Зеленая Змея | страница 82



В осенней природе — просветленная кротость. Согретая солнцем солома на сжатых полях блестела, как золотая, под неправдоподобно синим небом. Нога скользила по теплому жнивью, и эта блестящая солома сама казалась мне божественного происхождения. Как будто летнее солнце отдало себя в жертву земле и теперь излучалось из земли в пламенном пурпуре листвы. Снова думала я о стихах Тютчева:

Эти бедные селенья,
Эта скудная природа —
Край родной долготерпенья,
Край ты русского народа!
Не поймет и не заметит
Гордый взор иноплеменный,
Что сквозит и тайно светит
В наготе твоей смиренной.
Удрученный ношей крестной,
Всю тебя, земля родная,
В рабском виде Царь Небесный
Исходил, благословляя.

С того времени глубокая дружба связала меня с Елизаветой. Она явилась мне воплощением России. Только теперь я заметила, как она красива. Смирение и величавость в осанке, те же смирение и величавость в крутом изломе бровей. Миндалевидные глаза, нос с небольшой горбинкой и очень маленький рот придавали ей сходство с русскими иконами Богоматери. Сторонясь свободомыслия, господствовавшего тогда в нашем кругу, она с детства шла своим собственным религиозным путем. Ее находили неинтересной, мне самой она раньше казалась чем-то вроде старой девы. Моя мать считала, что Елизавета так неумна, что никогда не станет взрослой, и она всегда старалась ее опекать, поэтому, пока она жила у нас, своеобразие ее натуры не могло раскрыться. Только мой отец всегда говорил: "У Елизаветы мудрое сердце". Какая душевная зрелость отличала эту женщину, что это был за характер — открылось по-настоящему много позднее, в жестокие годы революции, когда она была опорой не только своей семьи, но и многих людей, которым она помогала с поистине безграничной самоотверженностью.
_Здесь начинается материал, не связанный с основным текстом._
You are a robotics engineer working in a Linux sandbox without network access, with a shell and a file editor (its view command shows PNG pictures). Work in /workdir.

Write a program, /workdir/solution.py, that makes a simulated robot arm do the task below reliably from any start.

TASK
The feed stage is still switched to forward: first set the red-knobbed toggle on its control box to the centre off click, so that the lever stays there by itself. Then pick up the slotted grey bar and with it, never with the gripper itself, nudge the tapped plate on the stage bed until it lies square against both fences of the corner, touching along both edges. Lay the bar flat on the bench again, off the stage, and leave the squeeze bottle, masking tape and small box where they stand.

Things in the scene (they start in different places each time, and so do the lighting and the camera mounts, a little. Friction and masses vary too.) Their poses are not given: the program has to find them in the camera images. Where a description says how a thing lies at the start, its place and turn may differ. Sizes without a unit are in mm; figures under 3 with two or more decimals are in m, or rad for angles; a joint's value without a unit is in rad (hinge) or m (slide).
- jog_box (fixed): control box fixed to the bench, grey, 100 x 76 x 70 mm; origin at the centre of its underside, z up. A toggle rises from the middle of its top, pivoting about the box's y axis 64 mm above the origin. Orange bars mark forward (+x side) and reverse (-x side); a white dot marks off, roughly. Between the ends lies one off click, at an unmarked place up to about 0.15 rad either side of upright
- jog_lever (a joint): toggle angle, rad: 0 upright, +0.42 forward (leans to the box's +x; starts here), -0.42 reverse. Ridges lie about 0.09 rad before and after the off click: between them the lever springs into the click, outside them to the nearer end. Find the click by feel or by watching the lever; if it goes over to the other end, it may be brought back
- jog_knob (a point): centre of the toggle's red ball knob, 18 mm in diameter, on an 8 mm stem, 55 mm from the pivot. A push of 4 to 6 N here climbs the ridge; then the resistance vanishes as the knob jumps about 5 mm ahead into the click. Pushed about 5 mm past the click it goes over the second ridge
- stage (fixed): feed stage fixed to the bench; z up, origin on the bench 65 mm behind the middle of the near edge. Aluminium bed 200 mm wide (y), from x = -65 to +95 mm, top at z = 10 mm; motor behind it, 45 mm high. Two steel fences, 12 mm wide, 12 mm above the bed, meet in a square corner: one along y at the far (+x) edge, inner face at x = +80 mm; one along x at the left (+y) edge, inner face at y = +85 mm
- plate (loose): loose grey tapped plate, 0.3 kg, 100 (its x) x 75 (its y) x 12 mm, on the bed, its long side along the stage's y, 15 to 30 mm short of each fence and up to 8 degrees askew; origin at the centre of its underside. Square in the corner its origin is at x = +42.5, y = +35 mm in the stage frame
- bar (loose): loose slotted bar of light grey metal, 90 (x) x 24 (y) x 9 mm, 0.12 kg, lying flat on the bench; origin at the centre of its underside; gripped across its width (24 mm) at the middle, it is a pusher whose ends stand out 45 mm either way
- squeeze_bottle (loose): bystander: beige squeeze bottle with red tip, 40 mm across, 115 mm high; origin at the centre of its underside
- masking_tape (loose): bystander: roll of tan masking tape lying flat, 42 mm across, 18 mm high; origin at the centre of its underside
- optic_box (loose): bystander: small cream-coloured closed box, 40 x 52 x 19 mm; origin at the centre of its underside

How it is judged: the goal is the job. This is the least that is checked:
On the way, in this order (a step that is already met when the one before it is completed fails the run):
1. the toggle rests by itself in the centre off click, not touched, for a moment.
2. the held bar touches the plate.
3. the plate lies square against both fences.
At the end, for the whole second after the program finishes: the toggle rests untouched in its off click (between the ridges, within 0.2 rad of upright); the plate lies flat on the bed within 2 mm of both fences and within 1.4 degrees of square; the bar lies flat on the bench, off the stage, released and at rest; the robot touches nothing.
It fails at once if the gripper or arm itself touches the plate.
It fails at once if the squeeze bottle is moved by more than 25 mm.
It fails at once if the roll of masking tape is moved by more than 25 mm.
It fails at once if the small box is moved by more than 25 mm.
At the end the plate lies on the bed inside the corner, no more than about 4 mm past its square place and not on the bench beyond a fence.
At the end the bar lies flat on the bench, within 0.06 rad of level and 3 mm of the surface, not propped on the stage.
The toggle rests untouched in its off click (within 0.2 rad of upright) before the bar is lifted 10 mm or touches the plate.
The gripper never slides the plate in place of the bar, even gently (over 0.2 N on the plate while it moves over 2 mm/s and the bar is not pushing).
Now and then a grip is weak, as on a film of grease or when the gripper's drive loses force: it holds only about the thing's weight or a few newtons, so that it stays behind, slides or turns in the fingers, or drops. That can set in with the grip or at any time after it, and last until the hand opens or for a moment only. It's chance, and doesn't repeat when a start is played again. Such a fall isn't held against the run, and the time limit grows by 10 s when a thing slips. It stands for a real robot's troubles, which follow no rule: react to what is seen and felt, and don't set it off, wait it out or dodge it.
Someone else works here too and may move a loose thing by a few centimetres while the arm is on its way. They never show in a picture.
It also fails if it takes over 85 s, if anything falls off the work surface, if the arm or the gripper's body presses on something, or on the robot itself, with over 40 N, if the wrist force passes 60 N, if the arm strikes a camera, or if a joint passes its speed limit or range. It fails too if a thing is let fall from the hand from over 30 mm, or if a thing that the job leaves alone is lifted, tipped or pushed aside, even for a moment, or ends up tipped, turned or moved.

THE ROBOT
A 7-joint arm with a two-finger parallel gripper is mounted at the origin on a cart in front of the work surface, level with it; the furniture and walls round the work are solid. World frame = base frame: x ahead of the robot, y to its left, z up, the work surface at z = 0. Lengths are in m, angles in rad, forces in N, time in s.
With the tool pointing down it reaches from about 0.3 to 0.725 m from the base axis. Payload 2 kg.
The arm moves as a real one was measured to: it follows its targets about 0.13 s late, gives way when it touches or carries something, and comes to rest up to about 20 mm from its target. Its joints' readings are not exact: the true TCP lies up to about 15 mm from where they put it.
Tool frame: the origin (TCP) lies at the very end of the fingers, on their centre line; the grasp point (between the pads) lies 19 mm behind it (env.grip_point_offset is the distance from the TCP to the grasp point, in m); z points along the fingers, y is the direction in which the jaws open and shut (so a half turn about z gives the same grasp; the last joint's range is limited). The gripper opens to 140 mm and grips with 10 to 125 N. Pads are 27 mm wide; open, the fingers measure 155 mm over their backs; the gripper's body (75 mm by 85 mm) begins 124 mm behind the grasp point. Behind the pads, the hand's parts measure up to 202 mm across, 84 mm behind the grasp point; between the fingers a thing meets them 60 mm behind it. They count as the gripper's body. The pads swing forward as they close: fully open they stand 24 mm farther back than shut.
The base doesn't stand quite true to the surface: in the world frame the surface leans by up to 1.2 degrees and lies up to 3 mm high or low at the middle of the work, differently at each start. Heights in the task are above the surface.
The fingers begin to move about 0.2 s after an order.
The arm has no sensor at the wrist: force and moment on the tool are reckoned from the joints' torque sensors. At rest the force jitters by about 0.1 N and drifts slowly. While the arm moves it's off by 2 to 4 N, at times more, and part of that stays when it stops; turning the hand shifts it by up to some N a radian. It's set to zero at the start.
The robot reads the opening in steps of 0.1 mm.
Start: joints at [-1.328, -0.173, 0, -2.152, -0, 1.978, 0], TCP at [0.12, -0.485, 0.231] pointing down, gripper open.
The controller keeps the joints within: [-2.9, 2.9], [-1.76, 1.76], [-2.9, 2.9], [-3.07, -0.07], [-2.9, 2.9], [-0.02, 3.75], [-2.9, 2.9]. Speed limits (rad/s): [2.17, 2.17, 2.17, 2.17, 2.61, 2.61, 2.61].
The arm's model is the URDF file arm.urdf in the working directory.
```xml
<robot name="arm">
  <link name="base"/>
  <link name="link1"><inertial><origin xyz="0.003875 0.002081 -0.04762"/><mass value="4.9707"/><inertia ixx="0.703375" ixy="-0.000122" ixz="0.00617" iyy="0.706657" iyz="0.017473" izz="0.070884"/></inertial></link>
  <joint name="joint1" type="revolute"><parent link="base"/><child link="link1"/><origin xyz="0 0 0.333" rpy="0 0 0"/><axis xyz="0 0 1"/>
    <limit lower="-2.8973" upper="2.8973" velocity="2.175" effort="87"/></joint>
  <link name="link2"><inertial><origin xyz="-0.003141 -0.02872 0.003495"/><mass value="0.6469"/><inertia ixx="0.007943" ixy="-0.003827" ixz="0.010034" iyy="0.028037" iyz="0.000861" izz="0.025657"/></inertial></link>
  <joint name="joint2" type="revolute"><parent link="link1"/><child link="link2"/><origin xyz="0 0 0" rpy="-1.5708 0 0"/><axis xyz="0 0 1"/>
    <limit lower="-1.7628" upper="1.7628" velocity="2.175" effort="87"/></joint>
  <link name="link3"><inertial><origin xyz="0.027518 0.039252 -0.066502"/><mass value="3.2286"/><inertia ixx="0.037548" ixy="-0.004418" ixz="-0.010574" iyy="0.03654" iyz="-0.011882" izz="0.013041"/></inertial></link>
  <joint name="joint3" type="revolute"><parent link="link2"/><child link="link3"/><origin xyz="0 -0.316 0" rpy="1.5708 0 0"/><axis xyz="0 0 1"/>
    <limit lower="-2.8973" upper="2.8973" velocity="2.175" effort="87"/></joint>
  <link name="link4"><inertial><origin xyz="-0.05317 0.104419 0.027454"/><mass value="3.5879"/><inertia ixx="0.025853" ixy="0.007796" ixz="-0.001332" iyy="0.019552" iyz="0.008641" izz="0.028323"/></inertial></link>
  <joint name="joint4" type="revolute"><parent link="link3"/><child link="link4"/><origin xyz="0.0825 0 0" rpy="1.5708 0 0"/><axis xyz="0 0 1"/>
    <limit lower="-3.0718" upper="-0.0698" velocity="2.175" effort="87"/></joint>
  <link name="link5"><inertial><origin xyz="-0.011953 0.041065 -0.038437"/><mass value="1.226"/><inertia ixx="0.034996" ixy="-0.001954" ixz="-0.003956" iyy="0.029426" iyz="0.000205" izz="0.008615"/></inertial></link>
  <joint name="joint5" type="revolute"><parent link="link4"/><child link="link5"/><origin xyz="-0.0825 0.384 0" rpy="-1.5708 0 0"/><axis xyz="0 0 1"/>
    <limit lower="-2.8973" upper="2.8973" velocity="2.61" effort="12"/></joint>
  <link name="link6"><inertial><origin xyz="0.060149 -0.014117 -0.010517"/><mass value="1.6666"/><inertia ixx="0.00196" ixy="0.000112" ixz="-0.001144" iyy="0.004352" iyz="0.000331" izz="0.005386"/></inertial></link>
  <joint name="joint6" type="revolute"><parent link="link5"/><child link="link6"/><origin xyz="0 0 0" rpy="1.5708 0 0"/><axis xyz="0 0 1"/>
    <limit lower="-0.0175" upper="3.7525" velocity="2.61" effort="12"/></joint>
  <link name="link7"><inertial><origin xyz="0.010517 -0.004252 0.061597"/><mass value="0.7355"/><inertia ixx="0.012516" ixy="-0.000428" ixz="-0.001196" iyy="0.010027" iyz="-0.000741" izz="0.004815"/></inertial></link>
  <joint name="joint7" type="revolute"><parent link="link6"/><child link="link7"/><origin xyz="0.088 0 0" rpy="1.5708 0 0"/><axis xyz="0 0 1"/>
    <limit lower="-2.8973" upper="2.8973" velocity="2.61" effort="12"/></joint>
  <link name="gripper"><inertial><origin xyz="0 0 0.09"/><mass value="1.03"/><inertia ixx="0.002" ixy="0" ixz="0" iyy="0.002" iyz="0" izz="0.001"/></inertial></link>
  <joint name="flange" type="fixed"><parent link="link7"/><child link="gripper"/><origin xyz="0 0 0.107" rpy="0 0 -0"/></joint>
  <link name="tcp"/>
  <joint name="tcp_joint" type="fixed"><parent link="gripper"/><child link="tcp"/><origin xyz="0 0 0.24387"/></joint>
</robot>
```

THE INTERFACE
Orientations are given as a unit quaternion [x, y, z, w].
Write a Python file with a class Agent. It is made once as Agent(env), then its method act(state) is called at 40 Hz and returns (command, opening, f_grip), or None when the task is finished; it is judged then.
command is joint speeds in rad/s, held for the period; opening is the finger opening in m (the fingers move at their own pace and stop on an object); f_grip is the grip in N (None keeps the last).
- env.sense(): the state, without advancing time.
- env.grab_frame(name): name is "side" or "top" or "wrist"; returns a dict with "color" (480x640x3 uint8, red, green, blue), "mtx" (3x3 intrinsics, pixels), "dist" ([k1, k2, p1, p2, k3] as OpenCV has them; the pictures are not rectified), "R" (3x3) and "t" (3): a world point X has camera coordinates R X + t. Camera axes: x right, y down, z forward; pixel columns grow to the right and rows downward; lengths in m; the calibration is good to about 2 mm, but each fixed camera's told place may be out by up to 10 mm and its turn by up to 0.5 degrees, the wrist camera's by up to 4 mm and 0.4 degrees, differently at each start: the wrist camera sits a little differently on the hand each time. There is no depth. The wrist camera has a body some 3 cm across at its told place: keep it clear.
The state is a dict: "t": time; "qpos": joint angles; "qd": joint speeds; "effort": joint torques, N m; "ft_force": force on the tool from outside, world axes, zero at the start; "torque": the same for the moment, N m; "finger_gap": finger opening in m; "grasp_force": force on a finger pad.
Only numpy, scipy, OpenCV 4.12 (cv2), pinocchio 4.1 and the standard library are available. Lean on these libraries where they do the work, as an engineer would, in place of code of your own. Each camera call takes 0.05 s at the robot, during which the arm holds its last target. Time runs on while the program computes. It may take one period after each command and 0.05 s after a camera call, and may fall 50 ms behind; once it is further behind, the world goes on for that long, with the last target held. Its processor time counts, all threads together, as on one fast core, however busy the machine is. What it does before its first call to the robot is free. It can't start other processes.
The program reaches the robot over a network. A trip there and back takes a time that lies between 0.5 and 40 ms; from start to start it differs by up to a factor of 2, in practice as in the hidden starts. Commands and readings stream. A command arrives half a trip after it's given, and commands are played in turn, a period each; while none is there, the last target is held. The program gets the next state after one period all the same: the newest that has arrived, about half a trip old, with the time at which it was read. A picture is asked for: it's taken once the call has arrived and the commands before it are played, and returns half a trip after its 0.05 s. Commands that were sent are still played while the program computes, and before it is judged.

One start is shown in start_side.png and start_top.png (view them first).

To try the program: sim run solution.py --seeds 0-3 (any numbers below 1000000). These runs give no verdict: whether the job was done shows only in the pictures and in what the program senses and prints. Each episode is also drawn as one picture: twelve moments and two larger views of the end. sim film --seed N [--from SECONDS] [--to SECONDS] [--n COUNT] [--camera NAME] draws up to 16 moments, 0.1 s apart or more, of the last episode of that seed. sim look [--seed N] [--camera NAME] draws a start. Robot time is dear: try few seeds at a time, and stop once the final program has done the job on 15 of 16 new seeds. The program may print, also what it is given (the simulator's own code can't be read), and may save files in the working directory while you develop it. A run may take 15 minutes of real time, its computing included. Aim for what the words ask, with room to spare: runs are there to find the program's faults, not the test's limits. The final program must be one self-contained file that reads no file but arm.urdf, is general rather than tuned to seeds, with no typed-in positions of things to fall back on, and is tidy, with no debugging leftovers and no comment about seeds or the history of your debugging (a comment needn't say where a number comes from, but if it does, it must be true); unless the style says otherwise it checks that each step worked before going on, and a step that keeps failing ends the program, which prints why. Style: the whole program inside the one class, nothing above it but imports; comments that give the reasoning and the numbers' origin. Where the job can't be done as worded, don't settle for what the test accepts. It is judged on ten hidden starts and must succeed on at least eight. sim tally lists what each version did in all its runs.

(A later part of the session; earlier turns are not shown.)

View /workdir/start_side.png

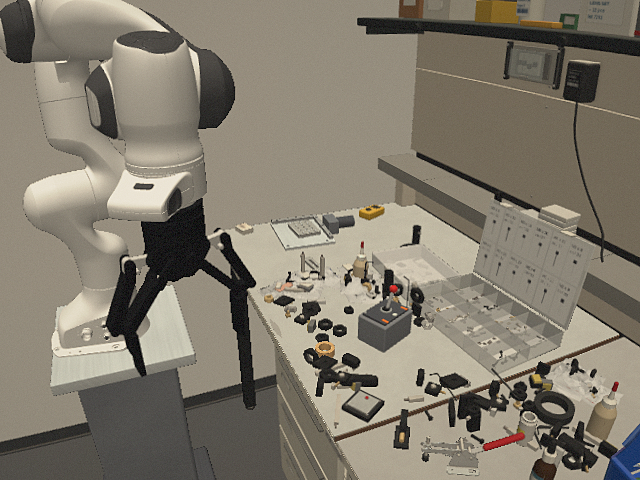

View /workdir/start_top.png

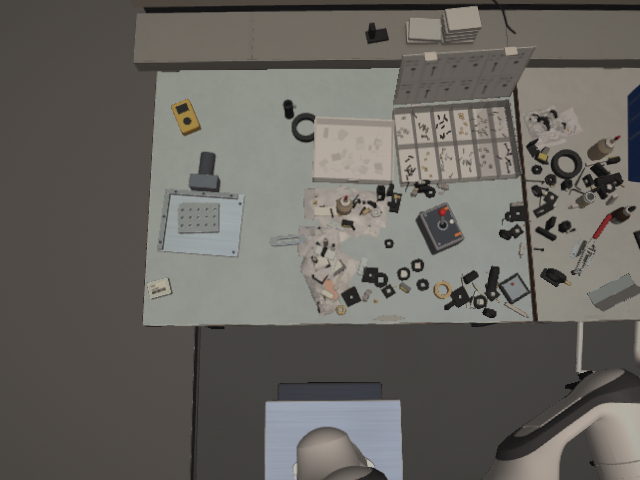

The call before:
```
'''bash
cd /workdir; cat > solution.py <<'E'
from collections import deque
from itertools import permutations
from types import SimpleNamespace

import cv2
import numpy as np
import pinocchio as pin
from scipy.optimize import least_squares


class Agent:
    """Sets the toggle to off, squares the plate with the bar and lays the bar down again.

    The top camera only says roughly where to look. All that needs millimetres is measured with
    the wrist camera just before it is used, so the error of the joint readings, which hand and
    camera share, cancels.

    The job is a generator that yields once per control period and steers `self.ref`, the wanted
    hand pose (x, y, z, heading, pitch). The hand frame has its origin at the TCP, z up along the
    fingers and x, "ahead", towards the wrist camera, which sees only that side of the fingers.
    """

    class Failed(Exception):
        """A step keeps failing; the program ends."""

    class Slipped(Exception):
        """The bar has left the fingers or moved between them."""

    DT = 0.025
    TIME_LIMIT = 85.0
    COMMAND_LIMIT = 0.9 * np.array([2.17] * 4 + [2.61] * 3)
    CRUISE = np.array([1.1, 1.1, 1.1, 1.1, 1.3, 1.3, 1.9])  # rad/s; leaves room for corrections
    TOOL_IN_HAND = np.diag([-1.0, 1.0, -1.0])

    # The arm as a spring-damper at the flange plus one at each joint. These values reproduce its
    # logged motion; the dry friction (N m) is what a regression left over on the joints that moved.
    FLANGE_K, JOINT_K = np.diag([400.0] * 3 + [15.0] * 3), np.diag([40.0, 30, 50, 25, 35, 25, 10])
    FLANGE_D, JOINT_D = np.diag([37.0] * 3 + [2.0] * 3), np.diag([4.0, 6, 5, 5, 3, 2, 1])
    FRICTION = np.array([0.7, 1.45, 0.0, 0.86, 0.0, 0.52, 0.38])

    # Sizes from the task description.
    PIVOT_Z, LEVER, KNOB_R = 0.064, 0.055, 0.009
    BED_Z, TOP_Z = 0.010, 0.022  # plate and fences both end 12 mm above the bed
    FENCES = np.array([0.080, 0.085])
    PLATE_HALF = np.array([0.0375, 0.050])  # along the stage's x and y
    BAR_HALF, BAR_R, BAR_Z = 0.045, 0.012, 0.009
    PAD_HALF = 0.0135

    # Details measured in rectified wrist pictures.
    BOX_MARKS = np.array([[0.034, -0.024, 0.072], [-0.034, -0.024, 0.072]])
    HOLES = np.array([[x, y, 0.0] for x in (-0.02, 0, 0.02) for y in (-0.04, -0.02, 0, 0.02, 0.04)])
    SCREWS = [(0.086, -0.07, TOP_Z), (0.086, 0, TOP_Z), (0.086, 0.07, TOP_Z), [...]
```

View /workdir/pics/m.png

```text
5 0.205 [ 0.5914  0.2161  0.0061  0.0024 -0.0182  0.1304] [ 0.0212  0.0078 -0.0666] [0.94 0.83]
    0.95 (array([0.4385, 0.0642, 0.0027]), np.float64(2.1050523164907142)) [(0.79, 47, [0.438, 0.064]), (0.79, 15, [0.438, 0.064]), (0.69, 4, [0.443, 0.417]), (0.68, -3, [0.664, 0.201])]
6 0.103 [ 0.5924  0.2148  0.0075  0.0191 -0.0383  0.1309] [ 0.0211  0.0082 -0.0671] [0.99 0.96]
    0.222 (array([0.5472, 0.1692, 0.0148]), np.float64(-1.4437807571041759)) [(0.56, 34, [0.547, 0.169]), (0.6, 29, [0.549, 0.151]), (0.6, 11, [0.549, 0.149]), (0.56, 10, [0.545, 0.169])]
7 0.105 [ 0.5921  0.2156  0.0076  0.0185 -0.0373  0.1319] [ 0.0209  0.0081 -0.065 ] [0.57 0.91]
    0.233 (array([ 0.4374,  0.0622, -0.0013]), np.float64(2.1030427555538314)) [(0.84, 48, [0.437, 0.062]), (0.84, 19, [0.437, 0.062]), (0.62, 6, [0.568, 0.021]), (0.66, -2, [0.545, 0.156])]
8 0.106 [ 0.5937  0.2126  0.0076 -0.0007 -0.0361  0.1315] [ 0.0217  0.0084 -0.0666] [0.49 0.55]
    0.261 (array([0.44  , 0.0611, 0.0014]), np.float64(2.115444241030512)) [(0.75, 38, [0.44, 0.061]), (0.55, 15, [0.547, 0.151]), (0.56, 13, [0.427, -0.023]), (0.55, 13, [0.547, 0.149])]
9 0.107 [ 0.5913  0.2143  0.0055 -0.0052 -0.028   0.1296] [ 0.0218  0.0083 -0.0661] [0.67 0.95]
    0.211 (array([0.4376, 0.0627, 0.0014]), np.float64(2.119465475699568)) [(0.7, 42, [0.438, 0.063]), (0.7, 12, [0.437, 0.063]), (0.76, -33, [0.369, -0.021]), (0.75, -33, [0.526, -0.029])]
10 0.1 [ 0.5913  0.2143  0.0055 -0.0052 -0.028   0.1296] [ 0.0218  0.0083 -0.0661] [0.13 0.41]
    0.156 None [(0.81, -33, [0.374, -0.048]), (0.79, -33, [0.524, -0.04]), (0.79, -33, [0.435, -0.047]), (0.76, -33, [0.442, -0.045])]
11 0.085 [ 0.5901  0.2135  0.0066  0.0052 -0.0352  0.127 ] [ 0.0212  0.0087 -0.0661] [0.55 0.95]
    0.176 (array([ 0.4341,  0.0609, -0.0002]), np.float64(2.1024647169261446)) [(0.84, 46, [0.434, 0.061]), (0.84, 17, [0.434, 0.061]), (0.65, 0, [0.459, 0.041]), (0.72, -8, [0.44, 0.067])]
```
Тем же летом, столь богатом впечатлениями, когда мы — три сестры — жили в нашем имении, я писала портрет Нюши; впоследствии он имел большой успех и был приобретен музеем. В бабушкином платье из шелка-сырца, мерцающего розовыми полосами — мы нашли его в старом сундуке, — Нюша сидит на перилах балкона, на плечах — серая кружевная шаль, в руке — букетик васильков; на заднем плане — золотые березы, через них просвечивает светло-голубое небо. Впечатление, которое эта картина производила и, как я слышала, до сих пор производит, объясняется, может быть, тем, что эти краски в то время во мне самой действительно жили.

Осенью тетя Саша, писательница, взяла меня с собой в поездку по Италии. Мы посетили Вену, Венецию, Болонью, Падую, Равенну, Флоренцию и Рим. Тетя смеялась над моими взрывами восторга и, в противовес, требовала от меня основательного изучения источников. Я должна была объяснять архитектуру церквей, особенность стиля или мастерства, предварительно подготовившись. Она не разделяла моего восхищения византийской мозаикой, египетской скульптурой, архаическим искусством. Для нее все это имело только научный интерес. Я же, напротив, тогда не понимала ее поклонения Рафаэлю, которого я хотя и любила в детстве, но в котором я лишь много позднее снова увидела величайшего мастера. Это раз-личие наших склонностей объясняется не только разницей возра-ста; мое тяготение к сакральному гиератическому искусству, которое в те годы еще не было модным, а шло только из меня самой, связано с началом новой эпохи. Мы должны глубже отойти в прошлое, где еще можно отыскать те творческие родники, которые в будущем заново откроются на другой ступени сознания. Тетя же со своим устоявшимся замкнутым мировоззрением, была вне всего этого. Но в церкви Санта Мария делла Арена в Падуе или перед фресками Джотто мы были с ней абсолютно едины в своем восхищении.